Dataflow Visualiser avoids slow regular expression string scans. Instead, it parses source files into Abstract Syntax Trees:
- JavaScript/TypeScript: Utilizing the oxc-parser package to extract AST signatures in Rust, mapping import paths and structural exports.
- Other Languages: Leverages tree-sitter grammars to map dependencies across Rust, Python, Go, Java, C#, and Dart structures.
Resolves paths like @/components/Button by reading tsconfig.json configurations (see alias.rs).
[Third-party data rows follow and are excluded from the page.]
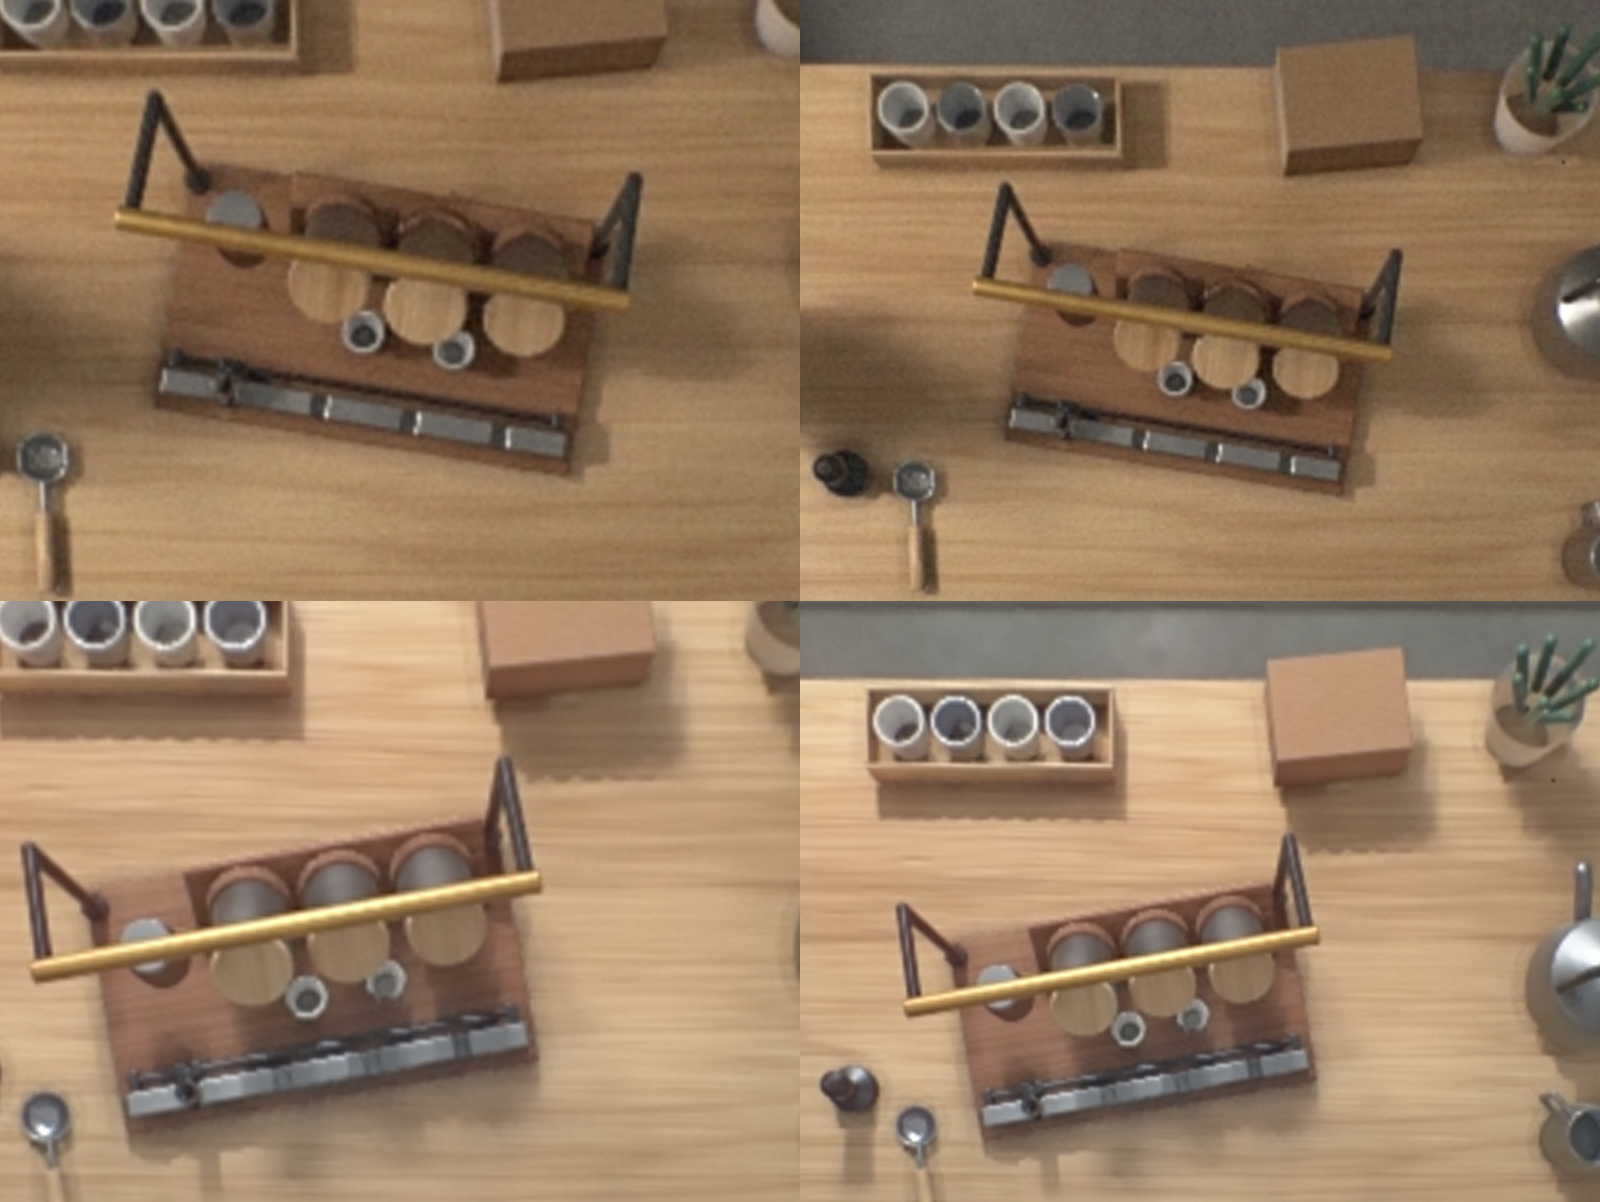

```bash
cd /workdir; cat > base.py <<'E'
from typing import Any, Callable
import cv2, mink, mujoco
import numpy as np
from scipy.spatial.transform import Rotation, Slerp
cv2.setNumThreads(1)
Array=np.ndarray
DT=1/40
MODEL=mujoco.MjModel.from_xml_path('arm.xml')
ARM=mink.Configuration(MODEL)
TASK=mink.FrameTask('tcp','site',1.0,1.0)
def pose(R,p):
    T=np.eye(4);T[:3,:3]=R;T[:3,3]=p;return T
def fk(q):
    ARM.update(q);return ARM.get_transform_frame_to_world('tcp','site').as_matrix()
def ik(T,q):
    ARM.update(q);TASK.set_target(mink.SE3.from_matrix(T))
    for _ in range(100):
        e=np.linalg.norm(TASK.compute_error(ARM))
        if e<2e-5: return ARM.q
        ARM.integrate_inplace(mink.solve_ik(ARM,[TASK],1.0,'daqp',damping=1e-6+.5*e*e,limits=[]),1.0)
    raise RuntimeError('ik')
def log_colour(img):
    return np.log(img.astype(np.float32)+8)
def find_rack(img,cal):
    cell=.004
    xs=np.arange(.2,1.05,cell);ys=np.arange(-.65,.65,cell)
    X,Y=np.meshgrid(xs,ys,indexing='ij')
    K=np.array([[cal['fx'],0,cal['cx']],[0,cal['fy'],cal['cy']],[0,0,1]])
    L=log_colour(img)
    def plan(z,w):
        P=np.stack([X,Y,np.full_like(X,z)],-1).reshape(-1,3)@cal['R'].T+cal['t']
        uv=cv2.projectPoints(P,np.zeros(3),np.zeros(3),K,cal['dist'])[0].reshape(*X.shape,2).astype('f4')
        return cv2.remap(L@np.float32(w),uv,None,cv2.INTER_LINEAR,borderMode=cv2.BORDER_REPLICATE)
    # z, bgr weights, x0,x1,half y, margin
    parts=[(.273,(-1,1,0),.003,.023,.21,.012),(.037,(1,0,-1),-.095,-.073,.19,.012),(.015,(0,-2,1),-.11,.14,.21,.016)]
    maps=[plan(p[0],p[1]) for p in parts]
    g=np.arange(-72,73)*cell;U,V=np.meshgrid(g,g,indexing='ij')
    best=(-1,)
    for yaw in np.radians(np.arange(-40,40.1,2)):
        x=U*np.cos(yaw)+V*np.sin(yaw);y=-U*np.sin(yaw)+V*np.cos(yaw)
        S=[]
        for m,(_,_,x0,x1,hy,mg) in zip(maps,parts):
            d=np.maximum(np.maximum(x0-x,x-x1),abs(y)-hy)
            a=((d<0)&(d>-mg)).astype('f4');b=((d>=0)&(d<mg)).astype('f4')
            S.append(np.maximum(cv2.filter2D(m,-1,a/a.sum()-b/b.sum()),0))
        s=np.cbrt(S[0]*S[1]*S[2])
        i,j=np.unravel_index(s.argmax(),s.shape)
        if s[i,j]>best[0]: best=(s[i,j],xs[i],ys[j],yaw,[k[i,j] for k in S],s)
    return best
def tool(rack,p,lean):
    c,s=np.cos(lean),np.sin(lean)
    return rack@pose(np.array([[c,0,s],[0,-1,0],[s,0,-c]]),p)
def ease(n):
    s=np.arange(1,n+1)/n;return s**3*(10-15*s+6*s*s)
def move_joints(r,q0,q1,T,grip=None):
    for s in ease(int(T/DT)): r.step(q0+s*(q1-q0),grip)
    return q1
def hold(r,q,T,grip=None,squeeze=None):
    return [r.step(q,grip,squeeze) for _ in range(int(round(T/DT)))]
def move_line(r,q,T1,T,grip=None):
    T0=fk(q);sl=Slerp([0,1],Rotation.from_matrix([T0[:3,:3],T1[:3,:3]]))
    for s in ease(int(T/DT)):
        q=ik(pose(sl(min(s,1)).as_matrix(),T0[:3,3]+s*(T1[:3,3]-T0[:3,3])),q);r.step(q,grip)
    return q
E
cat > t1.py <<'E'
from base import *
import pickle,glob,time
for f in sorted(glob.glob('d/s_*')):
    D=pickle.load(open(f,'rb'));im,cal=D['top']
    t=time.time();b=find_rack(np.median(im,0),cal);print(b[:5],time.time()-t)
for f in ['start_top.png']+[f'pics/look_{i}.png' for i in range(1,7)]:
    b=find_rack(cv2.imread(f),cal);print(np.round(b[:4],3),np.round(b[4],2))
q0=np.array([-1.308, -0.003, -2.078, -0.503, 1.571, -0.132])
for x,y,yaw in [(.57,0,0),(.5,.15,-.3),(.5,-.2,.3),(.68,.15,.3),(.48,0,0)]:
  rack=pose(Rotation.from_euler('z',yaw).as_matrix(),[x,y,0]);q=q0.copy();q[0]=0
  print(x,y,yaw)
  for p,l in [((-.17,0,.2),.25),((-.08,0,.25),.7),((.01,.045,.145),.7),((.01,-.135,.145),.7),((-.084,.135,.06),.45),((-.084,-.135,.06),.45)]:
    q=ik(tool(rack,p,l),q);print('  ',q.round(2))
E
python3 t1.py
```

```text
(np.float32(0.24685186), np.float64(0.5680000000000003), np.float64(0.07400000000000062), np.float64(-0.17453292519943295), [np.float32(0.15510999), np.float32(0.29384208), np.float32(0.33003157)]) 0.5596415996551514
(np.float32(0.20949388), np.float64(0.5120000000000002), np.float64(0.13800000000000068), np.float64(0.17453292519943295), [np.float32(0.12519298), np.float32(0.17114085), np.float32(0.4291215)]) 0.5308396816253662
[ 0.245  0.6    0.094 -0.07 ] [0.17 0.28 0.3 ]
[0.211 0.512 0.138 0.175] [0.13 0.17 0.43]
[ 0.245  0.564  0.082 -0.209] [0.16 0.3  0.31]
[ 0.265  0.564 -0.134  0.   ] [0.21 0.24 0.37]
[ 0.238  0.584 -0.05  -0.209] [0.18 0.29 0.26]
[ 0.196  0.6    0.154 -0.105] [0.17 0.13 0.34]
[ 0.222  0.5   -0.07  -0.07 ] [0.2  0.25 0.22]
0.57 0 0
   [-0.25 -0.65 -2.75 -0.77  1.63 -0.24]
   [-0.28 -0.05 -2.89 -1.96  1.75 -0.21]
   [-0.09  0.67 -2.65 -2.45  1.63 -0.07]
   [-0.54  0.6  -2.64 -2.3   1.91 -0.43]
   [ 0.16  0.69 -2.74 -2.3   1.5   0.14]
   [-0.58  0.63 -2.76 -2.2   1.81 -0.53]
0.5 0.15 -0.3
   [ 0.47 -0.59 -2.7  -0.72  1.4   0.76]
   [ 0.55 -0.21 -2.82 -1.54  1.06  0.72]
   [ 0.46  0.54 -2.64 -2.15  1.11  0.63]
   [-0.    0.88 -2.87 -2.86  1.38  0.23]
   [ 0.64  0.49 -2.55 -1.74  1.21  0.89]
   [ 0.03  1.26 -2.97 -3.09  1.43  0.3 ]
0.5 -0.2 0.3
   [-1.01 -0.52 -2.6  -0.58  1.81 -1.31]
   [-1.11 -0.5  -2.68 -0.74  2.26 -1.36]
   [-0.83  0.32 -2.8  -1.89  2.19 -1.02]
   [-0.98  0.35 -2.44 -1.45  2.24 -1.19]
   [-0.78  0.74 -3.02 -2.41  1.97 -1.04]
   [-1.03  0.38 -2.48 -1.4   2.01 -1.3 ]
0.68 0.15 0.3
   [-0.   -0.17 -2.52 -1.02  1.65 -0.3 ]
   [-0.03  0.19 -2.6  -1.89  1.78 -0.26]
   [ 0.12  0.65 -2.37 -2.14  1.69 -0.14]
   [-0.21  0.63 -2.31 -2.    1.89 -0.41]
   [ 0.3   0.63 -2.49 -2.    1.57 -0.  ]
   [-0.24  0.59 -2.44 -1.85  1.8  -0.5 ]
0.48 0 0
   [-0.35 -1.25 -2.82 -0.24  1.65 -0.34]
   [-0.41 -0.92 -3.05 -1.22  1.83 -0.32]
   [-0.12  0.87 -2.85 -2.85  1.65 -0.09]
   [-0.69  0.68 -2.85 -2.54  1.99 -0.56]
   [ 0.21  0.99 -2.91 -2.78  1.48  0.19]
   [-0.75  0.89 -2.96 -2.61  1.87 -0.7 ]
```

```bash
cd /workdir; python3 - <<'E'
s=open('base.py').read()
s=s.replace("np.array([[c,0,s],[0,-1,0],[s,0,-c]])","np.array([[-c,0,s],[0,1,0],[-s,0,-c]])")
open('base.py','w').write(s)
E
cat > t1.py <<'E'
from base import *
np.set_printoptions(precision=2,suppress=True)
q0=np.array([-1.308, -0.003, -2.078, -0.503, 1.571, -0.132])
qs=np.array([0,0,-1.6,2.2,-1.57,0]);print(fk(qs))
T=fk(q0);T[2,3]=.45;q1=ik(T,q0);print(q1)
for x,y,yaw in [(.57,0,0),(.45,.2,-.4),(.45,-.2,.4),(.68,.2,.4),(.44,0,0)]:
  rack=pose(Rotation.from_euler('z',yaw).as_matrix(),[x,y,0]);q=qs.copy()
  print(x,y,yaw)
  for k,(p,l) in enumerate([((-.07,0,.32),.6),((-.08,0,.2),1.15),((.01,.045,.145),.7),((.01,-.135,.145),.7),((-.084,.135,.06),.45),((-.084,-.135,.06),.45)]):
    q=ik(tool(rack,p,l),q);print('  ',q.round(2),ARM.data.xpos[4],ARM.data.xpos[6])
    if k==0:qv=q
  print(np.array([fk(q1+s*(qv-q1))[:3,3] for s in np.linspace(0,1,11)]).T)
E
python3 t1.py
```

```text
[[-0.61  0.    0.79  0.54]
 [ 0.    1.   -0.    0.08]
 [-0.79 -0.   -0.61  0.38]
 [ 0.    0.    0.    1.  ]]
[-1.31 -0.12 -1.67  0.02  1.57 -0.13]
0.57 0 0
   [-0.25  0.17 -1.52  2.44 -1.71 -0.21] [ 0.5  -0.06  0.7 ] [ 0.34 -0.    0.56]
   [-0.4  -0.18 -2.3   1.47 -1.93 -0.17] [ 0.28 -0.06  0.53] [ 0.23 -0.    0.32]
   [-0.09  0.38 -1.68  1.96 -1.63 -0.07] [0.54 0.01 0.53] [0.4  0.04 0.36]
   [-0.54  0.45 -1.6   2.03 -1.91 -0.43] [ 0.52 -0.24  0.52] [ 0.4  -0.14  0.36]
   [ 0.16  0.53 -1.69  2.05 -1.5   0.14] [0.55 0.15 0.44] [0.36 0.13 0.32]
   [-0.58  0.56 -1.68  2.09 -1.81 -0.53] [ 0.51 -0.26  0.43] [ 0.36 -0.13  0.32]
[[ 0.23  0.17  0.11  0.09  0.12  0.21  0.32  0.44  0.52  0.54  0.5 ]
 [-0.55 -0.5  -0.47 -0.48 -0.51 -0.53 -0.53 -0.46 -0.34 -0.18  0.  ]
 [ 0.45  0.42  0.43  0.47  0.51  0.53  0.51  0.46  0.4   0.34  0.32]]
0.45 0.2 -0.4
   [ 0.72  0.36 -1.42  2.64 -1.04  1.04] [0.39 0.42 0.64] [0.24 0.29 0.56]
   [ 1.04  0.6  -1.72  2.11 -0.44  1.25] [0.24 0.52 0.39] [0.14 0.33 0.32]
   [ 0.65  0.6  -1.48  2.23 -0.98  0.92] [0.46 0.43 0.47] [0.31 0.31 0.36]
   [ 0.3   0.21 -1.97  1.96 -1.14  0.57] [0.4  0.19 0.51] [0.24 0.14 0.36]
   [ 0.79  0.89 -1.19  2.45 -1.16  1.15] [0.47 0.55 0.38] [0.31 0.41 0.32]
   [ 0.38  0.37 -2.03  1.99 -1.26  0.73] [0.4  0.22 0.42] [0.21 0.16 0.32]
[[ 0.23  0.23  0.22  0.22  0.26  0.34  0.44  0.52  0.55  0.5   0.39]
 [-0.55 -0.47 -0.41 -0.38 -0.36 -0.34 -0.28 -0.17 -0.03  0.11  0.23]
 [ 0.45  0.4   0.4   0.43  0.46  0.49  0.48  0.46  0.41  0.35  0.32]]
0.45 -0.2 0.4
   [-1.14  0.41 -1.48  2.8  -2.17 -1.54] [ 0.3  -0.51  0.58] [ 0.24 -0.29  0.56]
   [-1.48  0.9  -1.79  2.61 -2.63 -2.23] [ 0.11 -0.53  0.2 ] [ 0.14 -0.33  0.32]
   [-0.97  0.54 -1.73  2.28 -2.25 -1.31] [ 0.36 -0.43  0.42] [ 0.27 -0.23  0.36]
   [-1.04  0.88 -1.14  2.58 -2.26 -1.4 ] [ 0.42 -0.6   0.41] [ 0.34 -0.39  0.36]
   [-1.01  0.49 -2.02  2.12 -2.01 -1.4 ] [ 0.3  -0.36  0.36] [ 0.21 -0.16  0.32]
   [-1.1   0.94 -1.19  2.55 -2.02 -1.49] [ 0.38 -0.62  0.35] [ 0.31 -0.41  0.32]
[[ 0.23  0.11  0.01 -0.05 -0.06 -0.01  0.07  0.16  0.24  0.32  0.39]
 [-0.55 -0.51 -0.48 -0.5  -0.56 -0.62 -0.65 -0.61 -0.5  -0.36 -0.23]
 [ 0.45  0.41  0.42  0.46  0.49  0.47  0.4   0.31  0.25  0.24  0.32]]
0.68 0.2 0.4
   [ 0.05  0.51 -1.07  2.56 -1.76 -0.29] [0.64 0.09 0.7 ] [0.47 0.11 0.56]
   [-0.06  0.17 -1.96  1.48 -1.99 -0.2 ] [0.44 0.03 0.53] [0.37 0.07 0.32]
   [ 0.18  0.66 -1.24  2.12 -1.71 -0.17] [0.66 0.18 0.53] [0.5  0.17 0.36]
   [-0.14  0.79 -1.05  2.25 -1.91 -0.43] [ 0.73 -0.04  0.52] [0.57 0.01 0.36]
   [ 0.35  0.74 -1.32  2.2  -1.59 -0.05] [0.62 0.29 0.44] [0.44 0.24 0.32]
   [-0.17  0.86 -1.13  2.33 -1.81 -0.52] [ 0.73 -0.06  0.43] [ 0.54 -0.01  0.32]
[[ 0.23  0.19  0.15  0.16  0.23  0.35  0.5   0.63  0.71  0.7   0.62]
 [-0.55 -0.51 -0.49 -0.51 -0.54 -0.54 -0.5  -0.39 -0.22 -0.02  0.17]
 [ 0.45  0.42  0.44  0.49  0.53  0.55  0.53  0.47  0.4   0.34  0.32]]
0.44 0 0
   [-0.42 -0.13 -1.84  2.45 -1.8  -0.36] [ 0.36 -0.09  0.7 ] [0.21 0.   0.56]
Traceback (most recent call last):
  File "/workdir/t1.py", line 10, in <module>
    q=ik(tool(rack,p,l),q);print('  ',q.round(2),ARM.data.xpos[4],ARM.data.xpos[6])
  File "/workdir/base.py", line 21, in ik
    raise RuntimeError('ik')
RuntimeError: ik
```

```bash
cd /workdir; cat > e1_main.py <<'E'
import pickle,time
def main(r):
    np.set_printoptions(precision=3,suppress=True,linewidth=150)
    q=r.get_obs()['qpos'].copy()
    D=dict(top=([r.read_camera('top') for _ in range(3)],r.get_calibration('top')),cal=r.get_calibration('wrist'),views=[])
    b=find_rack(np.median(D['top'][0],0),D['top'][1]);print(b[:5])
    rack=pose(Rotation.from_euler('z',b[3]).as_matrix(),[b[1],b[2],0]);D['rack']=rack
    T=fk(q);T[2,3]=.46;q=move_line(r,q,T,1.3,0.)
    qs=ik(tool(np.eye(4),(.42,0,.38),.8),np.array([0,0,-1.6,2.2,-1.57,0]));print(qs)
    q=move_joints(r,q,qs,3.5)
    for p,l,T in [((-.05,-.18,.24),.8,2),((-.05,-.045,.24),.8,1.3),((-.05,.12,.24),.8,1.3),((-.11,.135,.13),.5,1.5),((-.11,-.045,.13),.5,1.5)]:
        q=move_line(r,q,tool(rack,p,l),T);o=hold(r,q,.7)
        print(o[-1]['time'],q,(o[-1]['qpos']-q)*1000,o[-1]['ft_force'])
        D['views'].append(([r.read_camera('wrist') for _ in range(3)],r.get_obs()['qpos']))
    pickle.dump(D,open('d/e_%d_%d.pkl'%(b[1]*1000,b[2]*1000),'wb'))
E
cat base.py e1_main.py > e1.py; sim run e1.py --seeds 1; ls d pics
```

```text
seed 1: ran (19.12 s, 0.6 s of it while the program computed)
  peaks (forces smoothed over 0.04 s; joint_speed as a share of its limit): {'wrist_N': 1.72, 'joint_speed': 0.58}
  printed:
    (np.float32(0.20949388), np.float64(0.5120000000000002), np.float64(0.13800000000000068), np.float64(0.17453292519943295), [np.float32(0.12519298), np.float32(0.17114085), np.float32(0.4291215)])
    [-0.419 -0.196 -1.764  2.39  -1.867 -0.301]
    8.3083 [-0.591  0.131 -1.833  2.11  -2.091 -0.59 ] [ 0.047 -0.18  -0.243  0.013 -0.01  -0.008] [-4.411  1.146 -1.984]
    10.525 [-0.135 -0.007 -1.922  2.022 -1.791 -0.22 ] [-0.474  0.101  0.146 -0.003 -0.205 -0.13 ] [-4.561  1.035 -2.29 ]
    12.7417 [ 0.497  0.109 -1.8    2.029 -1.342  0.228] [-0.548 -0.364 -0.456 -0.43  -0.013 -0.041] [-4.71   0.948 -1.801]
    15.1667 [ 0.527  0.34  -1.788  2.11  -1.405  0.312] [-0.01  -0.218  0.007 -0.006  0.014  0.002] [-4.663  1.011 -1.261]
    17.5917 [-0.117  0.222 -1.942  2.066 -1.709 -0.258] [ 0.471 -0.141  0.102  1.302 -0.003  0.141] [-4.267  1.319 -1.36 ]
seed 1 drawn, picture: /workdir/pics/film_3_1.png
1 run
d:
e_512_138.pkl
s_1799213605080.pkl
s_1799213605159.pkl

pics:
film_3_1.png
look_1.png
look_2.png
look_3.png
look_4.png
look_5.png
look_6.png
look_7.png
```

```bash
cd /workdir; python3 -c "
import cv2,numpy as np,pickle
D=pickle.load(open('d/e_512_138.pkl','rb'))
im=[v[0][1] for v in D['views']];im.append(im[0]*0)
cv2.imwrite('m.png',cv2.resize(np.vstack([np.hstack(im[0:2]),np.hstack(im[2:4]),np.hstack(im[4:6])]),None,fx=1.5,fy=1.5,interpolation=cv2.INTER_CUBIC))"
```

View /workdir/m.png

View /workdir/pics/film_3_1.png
The engine flattens barrel files to map dependencies directly, preventing canvas clutter.
Blast radius metrics are computed via a Depth-First Search (DFS) on the reversed dependency graph, calculating hop distances to classify node risks.
The following benchmarks show performance metrics recorded across varying codebase sizes:
| Repository | Files Count | Lines of Code | Indexing Time | Peak Memory | Cache Reads |
|---|---|---|---|---|---|
| react-hooks-library | ~120 | ~15,000 | 0.08 seconds | 42 MB | Yes |
| vite-app-boilerplate | ~450 | ~62,000 | 0.31 seconds | 78 MB | Yes |
| vscode-sandbox-mode | ~12,400 | ~1,850,000 | 4.22 seconds | 310 MB | Yes |
Benchmarks evaluated on an Apple M3 Max (16-core configuration, 32GB RAM).
- Local-First Parsing: Source files are parsed locally on your machine.
- Opt-In AI Prompts: Only code selected for Q&A or refactoring is sent to the configured AI API.
- Local LLM Integration: Supports Ollama and LMStudio OpenAI-compatible endpoints to keep data offline.
- Path Validation: All backend file write commands validate paths against the active workspace boundary.
- Phase 1: Semantic Search integration, Multi-repository support, Live Git visualizers.
- Phase 2: Collaborative review sessions, automated markdown documentation generation.
- Phase 3: CI/CD check integrations, LSP diagnostics, real-time file updates.
See Roadmap for future feature details.
We welcome developer contributions! To get started:
- Read our Contributing Guide for build requirements.
- Set up your local environment (Node.js + Rust).
- Open a Pull Request with your feature changes.
Distributed under the MIT License. See LICENSE for details.